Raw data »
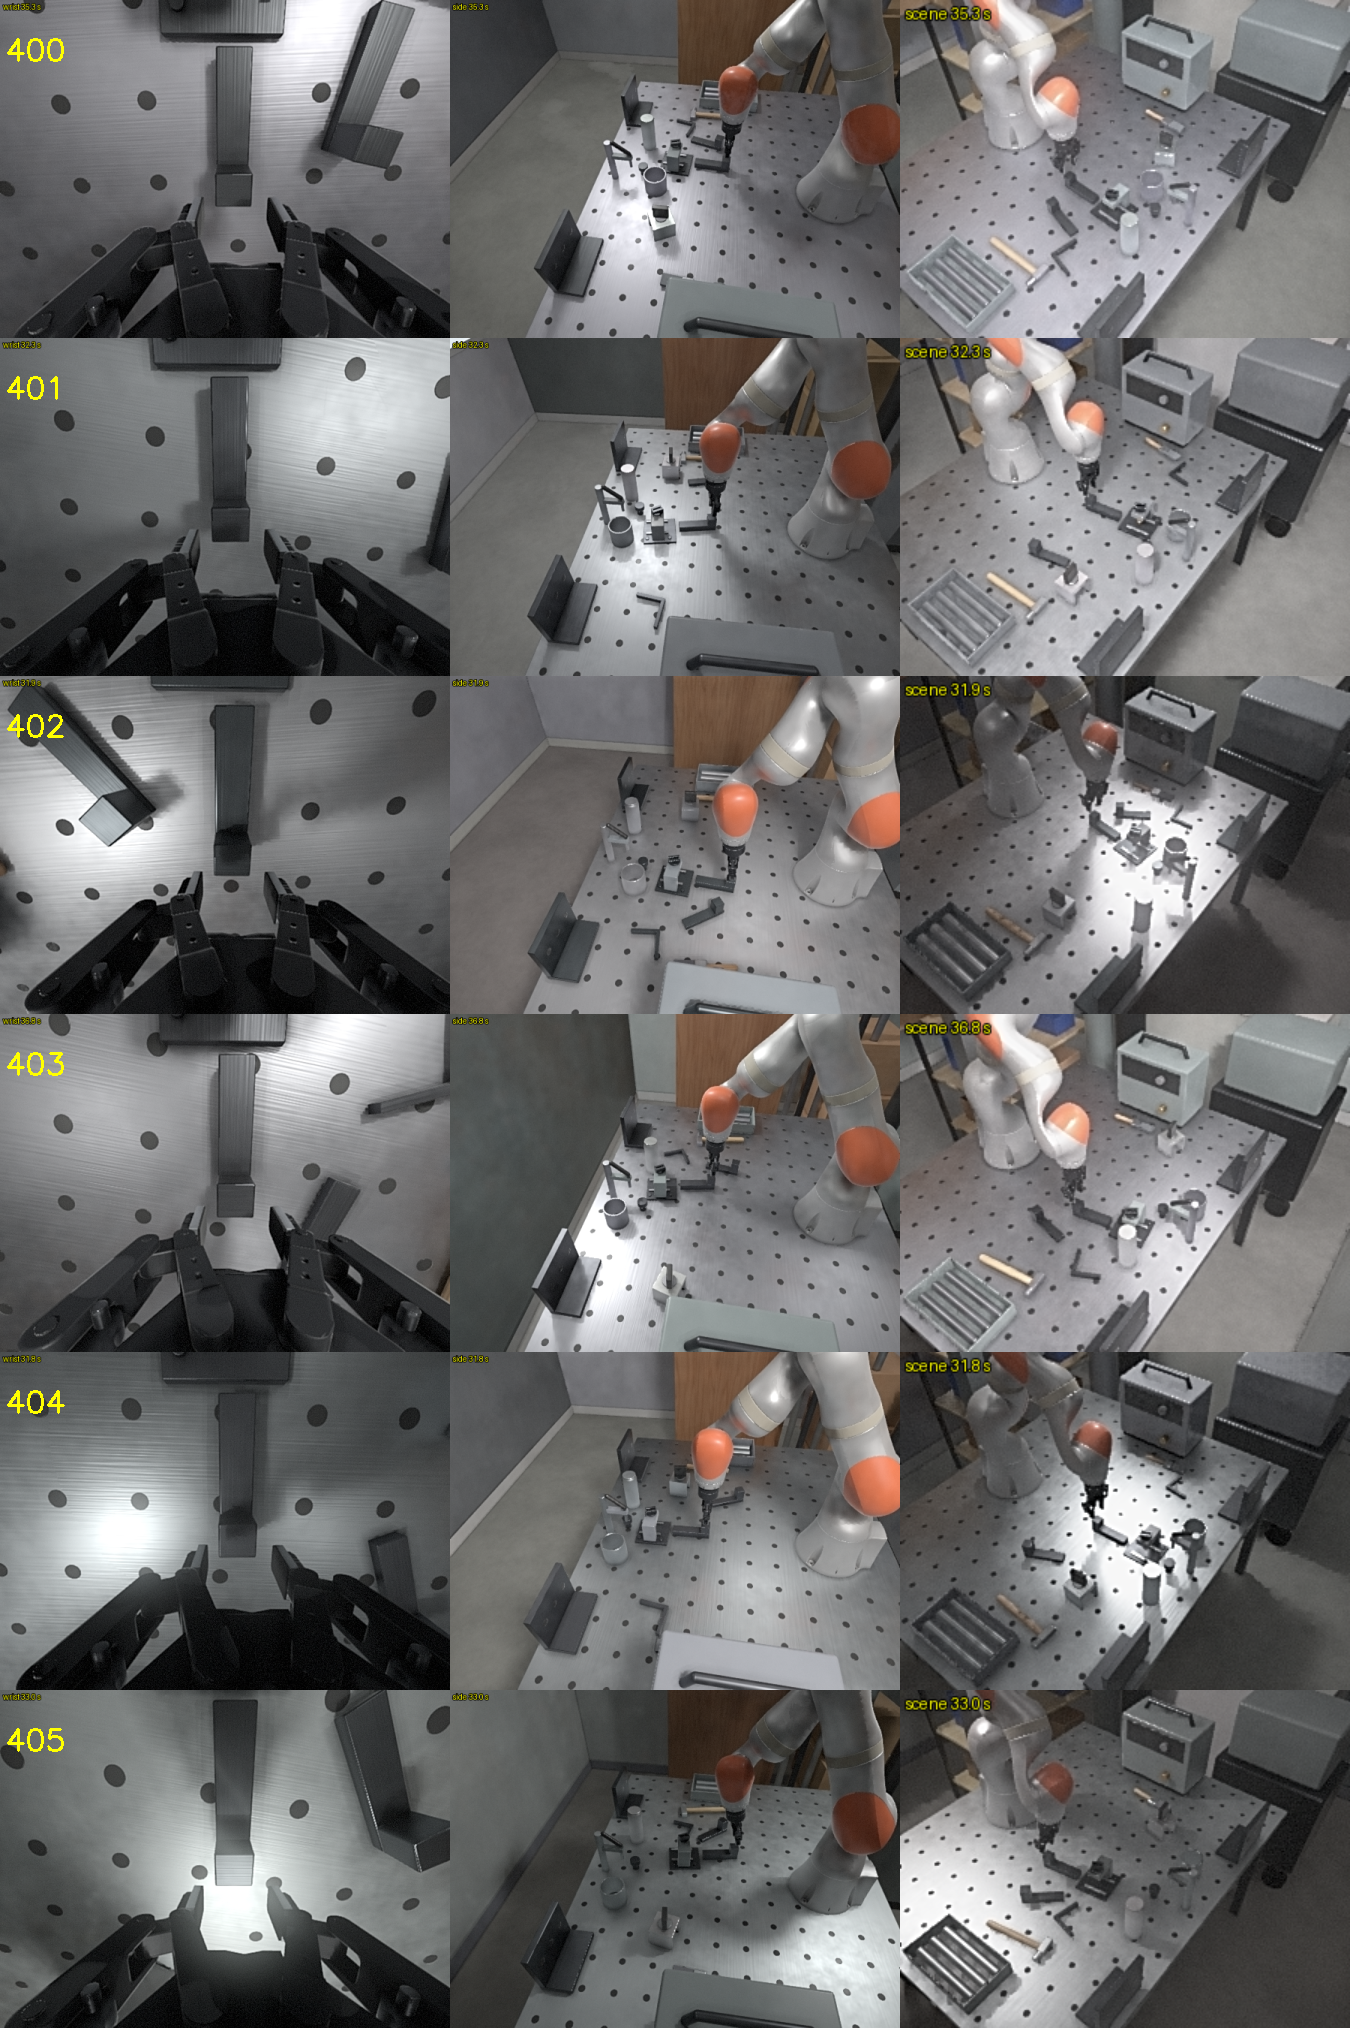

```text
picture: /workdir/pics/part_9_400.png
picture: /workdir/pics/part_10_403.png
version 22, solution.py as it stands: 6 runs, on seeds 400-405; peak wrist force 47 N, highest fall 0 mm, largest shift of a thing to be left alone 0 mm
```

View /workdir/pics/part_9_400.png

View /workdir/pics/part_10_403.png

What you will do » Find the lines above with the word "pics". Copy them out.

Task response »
picture: /workdir/pics/part_9_400.png
picture: /workdir/pics/part_10_403.png
View /workdir/pics/part_9_400.png
View /workdir/pics/part_10_403.png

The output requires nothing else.